Though the association between LCMN and MM has been established beyond any doubt, the exact magnitude of the risk is still unknown. The lifetime risk of melanoma in these patients has been reported to range from 5 to 40%.  In a study of 289 patients with LCMN, 34 patients (12%) developed primary cutaneous melanoma within their nevi, 2 patients had cutaneous maglinant melanoma outside LCMN, 21 patients developed MMs in the central nervous system and 10 had metastatic MM with occult primary. This study further revealed that the development of MMs was more common in axial LCMN than those of the extremities.  In another recent review, Hale et al. reported that four of 170 (2.3%) patients developed melanomas, representing a standardized morbidity ratio of 324. They also observed that increasing numbers of satellite nevi and larger LCMN diameters were associated with melanoma and NCM. Another recent study based on a database of 1008 LCMN patients found a significantly lower risk than in previous publications.  Chan et al.  reported that the risk of melanoma development in LCMN within a predominantly South Asian cohort was very low. To our knowledge, there is no single report of LCMN with MM in the Indian literature.
Metastatic melanoma with an unknown primary is rare and the incidence has been reported to be between 2 and 5%.  It is estimated that 70% of melanomas in LCMN developed before the age of 10 years, whereas in our case, MMs developed after 41 years, which is an uncommon feature of LCMN. Multiplicity of lesions and the absence of leptomeningeal involvement ruled out the possibility of primary MM of the brain. These lesions were suggestive of metastases in the brain. The commonest origin of such metastatic lesions in the brain is primary in the lung. Though the primary was not detected with certainty, we presume that there are two possibilities in this case. The primary might be lurking deep in the giant nevus, but repeated skin biopsies from three different sites failed to reveal any evidence of primary melanoma either in the main nevus or in the satellite nevi. Therefore, primary cutaneous melanoma arising from the nevus was ruled out. The other possibility of primary in the lung was considered on the basis of the following radiological findings:
- progressively enlarging solitary lung mass in the right middle lobe,
- progressively enlarging draining lymph nodes,
- no lymphangitis carcinomatosa,
- no other focal lesions in the rest of the lung fields during the entire course of the illness,
- CT guided FNAC from the lung mass revealed MM and
- multiple metastatic lesions in the brain.

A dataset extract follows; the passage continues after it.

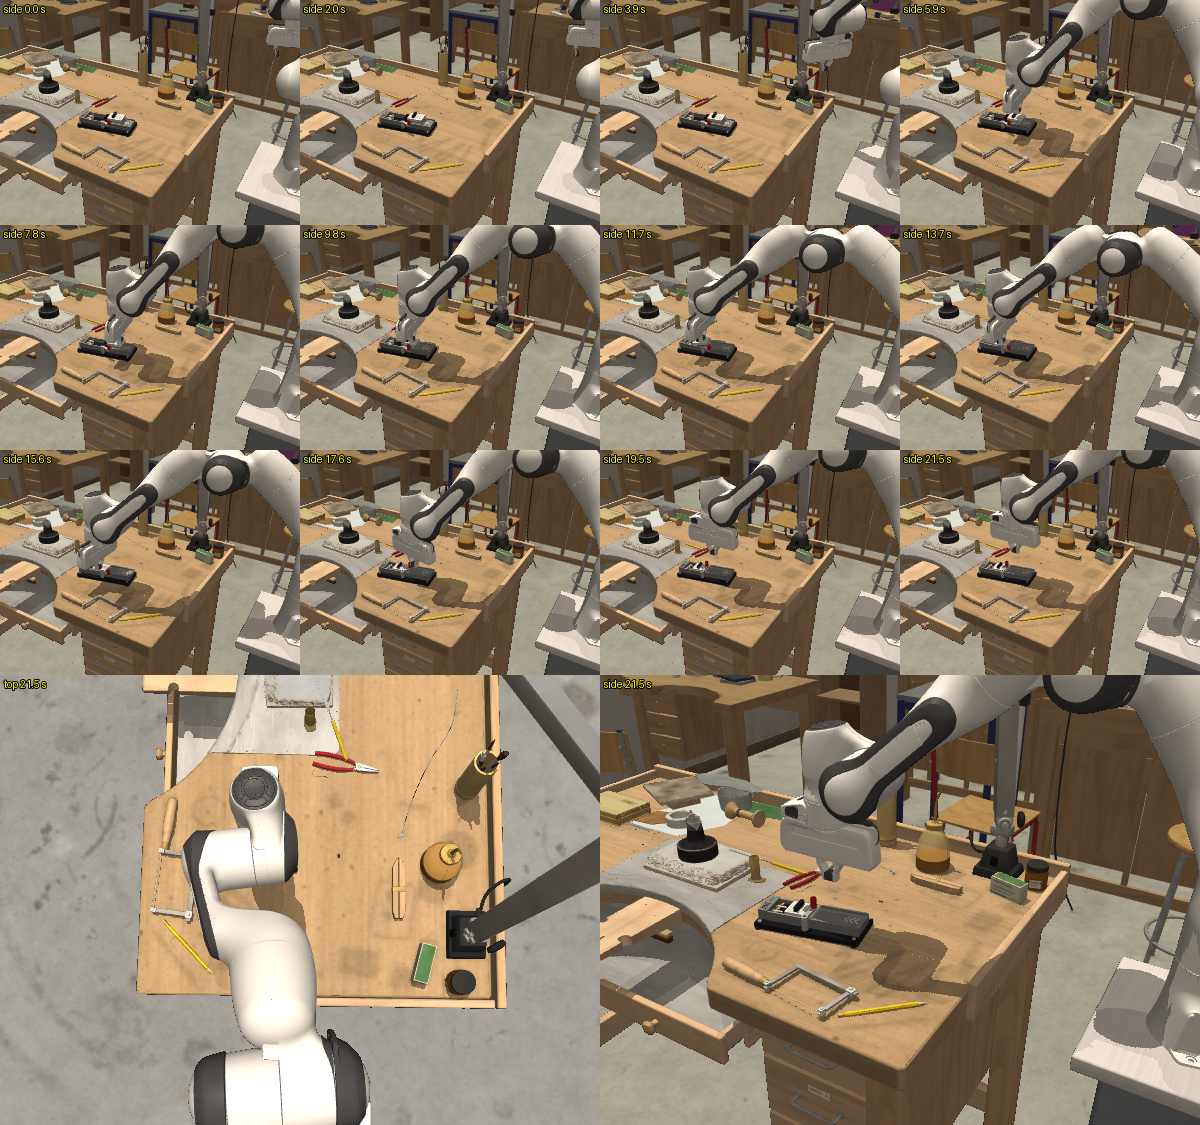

In addition, the radiograph of the chest taken just before her death showed a massive right pleural effusion without any focal lesions in the left lung, strongly favoring the diagnosis of primary in the lung rather than metastases. However, the molecular studies of the lung specimens would have been helpful to confirm our clinical suspicion of primary MM of the lung in this case. Primary MM of the lung is a very rare neoplasm, accounting for 0.01% of all lung tumors. In 30% of the cases, primary MM of the lung is an incidental finding on chest radiography.  To the best of our knowledge, cases of primary MM of the lung with LCMN background are not found in the literature and hence this interesting rare case is presented. Dermatologists play a vital role in understanding the behavior of all melanocytic nevi including clinical, histological and prognostic aspects, and they also impart the essential health education to the patients. Thus, the dermatologists form the core group along with molecular biologists, pathologists and oncologists to study and evaluate nevi.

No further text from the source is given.